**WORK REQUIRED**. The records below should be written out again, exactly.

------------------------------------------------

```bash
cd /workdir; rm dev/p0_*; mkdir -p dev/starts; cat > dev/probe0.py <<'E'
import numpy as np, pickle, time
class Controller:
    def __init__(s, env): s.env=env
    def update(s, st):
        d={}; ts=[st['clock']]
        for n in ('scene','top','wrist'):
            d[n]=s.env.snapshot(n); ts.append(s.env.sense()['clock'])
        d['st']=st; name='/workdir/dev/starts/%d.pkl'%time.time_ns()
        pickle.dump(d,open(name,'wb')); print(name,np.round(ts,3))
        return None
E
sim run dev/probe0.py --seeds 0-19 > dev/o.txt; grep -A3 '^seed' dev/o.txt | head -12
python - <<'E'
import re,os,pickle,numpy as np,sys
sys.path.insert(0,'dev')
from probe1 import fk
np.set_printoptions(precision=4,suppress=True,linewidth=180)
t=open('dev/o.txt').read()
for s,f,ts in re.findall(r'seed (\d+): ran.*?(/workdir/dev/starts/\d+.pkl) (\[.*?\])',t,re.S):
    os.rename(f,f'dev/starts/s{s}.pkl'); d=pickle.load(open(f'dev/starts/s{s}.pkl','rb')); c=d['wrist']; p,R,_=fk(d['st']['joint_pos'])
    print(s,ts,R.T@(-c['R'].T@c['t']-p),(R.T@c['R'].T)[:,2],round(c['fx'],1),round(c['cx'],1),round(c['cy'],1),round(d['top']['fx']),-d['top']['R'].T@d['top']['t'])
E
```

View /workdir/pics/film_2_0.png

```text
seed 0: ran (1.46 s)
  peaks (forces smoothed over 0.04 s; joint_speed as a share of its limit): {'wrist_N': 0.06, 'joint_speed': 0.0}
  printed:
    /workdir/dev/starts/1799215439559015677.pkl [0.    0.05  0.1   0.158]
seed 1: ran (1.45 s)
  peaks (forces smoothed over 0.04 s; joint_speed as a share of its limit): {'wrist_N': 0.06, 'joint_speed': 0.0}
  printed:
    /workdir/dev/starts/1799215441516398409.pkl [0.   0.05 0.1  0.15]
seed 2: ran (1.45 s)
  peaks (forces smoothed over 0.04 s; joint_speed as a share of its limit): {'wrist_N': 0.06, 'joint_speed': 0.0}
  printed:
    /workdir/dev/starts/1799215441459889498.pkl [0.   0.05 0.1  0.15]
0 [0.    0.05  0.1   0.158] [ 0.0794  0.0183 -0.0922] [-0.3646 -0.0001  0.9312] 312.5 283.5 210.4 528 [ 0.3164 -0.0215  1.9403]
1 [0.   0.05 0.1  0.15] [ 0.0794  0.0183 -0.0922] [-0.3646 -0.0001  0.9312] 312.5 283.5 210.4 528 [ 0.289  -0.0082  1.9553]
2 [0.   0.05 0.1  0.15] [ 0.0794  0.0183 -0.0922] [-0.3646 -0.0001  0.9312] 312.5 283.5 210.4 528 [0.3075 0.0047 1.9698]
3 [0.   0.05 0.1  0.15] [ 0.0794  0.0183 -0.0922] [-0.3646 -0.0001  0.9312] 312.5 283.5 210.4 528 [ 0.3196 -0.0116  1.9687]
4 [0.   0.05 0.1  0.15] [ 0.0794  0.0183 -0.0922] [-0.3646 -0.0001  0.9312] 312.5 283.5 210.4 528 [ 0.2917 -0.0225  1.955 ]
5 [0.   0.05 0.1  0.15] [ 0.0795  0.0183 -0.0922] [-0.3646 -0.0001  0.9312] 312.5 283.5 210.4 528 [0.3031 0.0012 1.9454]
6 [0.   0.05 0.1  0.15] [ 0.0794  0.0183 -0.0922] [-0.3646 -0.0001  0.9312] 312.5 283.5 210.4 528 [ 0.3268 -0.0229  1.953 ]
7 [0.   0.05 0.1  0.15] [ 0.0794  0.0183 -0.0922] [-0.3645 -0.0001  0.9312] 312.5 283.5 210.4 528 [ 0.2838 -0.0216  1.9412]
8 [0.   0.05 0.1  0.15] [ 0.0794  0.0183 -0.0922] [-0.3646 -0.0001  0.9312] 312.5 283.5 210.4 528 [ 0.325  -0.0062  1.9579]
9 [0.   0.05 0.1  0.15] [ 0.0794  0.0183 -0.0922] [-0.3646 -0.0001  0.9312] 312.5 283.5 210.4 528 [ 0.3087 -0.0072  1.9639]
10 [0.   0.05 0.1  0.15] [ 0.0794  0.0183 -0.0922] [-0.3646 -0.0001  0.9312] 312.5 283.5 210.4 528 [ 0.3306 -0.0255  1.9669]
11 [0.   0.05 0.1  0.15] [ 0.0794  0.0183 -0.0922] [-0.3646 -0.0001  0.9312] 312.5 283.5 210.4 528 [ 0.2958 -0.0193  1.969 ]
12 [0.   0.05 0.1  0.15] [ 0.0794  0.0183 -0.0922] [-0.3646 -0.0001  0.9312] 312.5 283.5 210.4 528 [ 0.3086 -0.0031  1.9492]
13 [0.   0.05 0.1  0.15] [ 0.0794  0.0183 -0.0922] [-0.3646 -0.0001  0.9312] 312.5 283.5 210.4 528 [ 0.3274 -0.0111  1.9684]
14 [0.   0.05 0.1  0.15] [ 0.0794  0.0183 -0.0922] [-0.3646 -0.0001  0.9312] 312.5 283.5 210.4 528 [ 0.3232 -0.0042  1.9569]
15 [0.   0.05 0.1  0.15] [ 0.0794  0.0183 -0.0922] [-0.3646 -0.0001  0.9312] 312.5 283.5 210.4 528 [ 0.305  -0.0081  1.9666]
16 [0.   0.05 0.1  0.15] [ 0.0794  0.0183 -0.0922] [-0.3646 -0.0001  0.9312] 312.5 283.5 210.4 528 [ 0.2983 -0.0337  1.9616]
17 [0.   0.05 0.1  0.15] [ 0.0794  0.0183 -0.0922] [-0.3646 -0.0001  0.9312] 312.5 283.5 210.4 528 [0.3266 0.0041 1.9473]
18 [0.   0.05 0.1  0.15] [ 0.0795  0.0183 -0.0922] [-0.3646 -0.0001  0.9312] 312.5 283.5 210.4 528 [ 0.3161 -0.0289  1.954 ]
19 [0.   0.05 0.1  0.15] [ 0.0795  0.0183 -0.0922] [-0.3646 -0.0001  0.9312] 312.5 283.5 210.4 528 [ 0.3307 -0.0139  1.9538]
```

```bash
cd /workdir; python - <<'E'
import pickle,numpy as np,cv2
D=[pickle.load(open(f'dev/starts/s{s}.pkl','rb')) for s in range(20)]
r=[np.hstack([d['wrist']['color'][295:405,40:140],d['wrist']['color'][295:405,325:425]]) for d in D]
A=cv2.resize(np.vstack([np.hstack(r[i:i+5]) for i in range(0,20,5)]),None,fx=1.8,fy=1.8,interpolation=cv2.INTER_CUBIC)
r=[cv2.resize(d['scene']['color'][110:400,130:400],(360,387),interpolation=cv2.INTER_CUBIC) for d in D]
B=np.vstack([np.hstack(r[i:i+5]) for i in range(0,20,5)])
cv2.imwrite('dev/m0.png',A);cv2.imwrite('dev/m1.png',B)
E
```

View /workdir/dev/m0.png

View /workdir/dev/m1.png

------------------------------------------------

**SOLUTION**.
```bash
cd /workdir; rm dev/p0_*; mkdir -p dev/starts; cat > dev/probe0.py <<'E'
import numpy as np, pickle, time
class Controller:
    def __init__(s, env): s.env=env
    def update(s, st):
        d={}; ts=[st['clock']]
        for n in ('scene','top','wrist'):
            d[n]=s.env.snapshot(n); ts.append(s.env.sense()['clock'])
        d['st']=st; name='/workdir/dev/starts/%d.pkl'%time.time_ns()
        pickle.dump(d,open(name,'wb')); print(name,np.round(ts,3))
        return None
E
sim run dev/probe0.py --seeds 0-19 > dev/o.txt; grep -A3 '^seed' dev/o.txt | head -12
python - <<'E'
import re,os,pickle,numpy as np,sys
sys.path.insert(0,'dev')
from probe1 import fk
np.set_printoptions(precision=4,suppress=True,linewidth=180)
t=open('dev/o.txt').read()
for s,f,ts in re.findall(r'seed (\d+): ran.*?(/workdir/dev/starts/\d+.pkl) (\[.*?\])',t,re.S):
    os.rename(f,f'dev/starts/s{s}.pkl'); d=pickle.load(open(f'dev/starts/s{s}.pkl','rb')); c=d['wrist']; p,R,_=fk(d['st']['joint_pos'])
    print(s,ts,R.T@(-c['R'].T@c['t']-p),(R.T@c['R'].T)[:,2],round(c['fx'],1),round(c['cx'],1),round(c['cy'],1),round(d['top']['fx']),-d['top']['R'].T@d['top']['t'])
E
```

View /workdir/pics/film_2_0.png

```text
seed 0: ran (1.46 s)
  peaks (forces smoothed over 0.04 s; joint_speed as a share of its limit): {'wrist_N': 0.06, 'joint_speed': 0.0}
  printed:
    /workdir/dev/starts/1799215439559015677.pkl [0.    0.05  0.1   0.158]
seed 1: ran (1.45 s)
  peaks (forces smoothed over 0.04 s; joint_speed as a share of its limit): {'wrist_N': 0.06, 'joint_speed': 0.0}
  printed:
    /workdir/dev/starts/1799215441516398409.pkl [0.   0.05 0.1  0.15]
seed 2: ran (1.45 s)
  peaks (forces smoothed over 0.04 s; joint_speed as a share of its limit): {'wrist_N': 0.06, 'joint_speed': 0.0}
  printed:
    /workdir/dev/starts/1799215441459889498.pkl [0.   0.05 0.1  0.15]
0 [0.    0.05  0.1   0.158] [ 0.0794  0.0183 -0.0922] [-0.3646 -0.0001  0.9312] 312.5 283.5 210.4 528 [ 0.3164 -0.0215  1.9403]
1 [0.   0.05 0.1  0.15] [ 0.0794  0.0183 -0.0922] [-0.3646 -0.0001  0.9312] 312.5 283.5 210.4 528 [ 0.289  -0.0082  1.9553]
2 [0.   0.05 0.1  0.15] [ 0.0794  0.0183 -0.0922] [-0.3646 -0.0001  0.9312] 312.5 283.5 210.4 528 [0.3075 0.0047 1.9698]
3 [0.   0.05 0.1  0.15] [ 0.0794  0.0183 -0.0922] [-0.3646 -0.0001  0.9312] 312.5 283.5 210.4 528 [ 0.3196 -0.0116  1.9687]
4 [0.   0.05 0.1  0.15] [ 0.0794  0.0183 -0.0922] [-0.3646 -0.0001  0.9312] 312.5 283.5 210.4 528 [ 0.2917 -0.0225  1.955 ]
5 [0.   0.05 0.1  0.15] [ 0.0795  0.0183 -0.0922] [-0.3646 -0.0001  0.9312] 312.5 283.5 210.4 528 [0.3031 0.0012 1.9454]
6 [0.   0.05 0.1  0.15] [ 0.0794  0.0183 -0.0922] [-0.3646 -0.0001  0.9312] 312.5 283.5 210.4 528 [ 0.3268 -0.0229  1.953 ]
7 [0.   0.05 0.1  0.15] [ 0.0794  0.0183 -0.0922] [-0.3645 -0.0001  0.9312] 312.5 283.5 210.4 528 [ 0.2838 -0.0216  1.9412]
8 [0.   0.05 0.1  0.15] [ 0.0794  0.0183 -0.0922] [-0.3646 -0.0001  0.9312] 312.5 283.5 210.4 528 [ 0.325  -0.0062  1.9579]
9 [0.   0.05 0.1  0.15] [ 0.0794  0.0183 -0.0922] [-0.3646 -0.0001  0.9312] 312.5 283.5 210.4 528 [ 0.3087 -0.0072  1.9639]
10 [0.   0.05 0.1  0.15] [ 0.0794  0.0183 -0.0922] [-0.3646 -0.0001  0.9312] 312.5 283.5 210.4 528 [ 0.3306 -0.0255  1.9669]
11 [0.   0.05 0.1  0.15] [ 0.0794  0.0183 -0.0922] [-0.3646 -0.0001  0.9312] 312.5 283.5 210.4 528 [ 0.2958 -0.0193  1.969 ]
12 [0.   0.05 0.1  0.15] [ 0.0794  0.0183 -0.0922] [-0.3646 -0.0001  0.9312] 312.5 283.5 210.4 528 [ 0.3086 -0.0031  1.9492]
13 [0.   0.05 0.1  0.15] [ 0.0794  0.0183 -0.0922] [-0.3646 -0.0001  0.9312] 312.5 283.5 210.4 528 [ 0.3274 -0.0111  1.9684]
14 [0.   0.05 0.1  0.15] [ 0.0794  0.0183 -0.0922] [-0.3646 -0.0001  0.9312] 312.5 283.5 210.4 528 [ 0.3232 -0.0042  1.9569]
15 [0.   0.05 0.1  0.15] [ 0.0794  0.0183 -0.0922] [-0.3646 -0.0001  0.9312] 312.5 283.5 210.4 528 [ 0.305  -0.0081  1.9666]
16 [0.   0.05 0.1  0.15] [ 0.0794  0.0183 -0.0922] [-0.3646 -0.0001  0.9312] 312.5 283.5 210.4 528 [ 0.2983 -0.0337  1.9616]
17 [0.   0.05 0.1  0.15] [ 0.0794  0.0183 -0.0922] [-0.3646 -0.0001  0.9312] 312.5 283.5 210.4 528 [0.3266 0.0041 1.9473]
18 [0.   0.05 0.1  0.15] [ 0.0795  0.0183 -0.0922] [-0.3646 -0.0001  0.9312] 312.5 283.5 210.4 528 [ 0.3161 -0.0289  1.954 ]
19 [0.   0.05 0.1  0.15] [ 0.0795  0.0183 -0.0922] [-0.3646 -0.0001  0.9312] 312.5 283.5 210.4 528 [ 0.3307 -0.0139  1.9538]
```

```bash
cd /workdir; python - <<'E'
import pickle,numpy as np,cv2
D=[pickle.load(open(f'dev/starts/s{s}.pkl','rb')) for s in range(20)]
r=[np.hstack([d['wrist']['color'][295:405,40:140],d['wrist']['color'][295:405,325:425]]) for d in D]
A=cv2.resize(np.vstack([np.hstack(r[i:i+5]) for i in range(0,20,5)]),None,fx=1.8,fy=1.8,interpolation=cv2.INTER_CUBIC)
r=[cv2.resize(d['scene']['color'][110:400,130:400],(360,387),interpolation=cv2.INTER_CUBIC) for d in D]
B=np.vstack([np.hstack(r[i:i+5]) for i in range(0,20,5)])
cv2.imwrite('dev/m0.png',A);cv2.imwrite('dev/m1.png',B)
E
```

View /workdir/dev/m0.png

View /workdir/dev/m1.png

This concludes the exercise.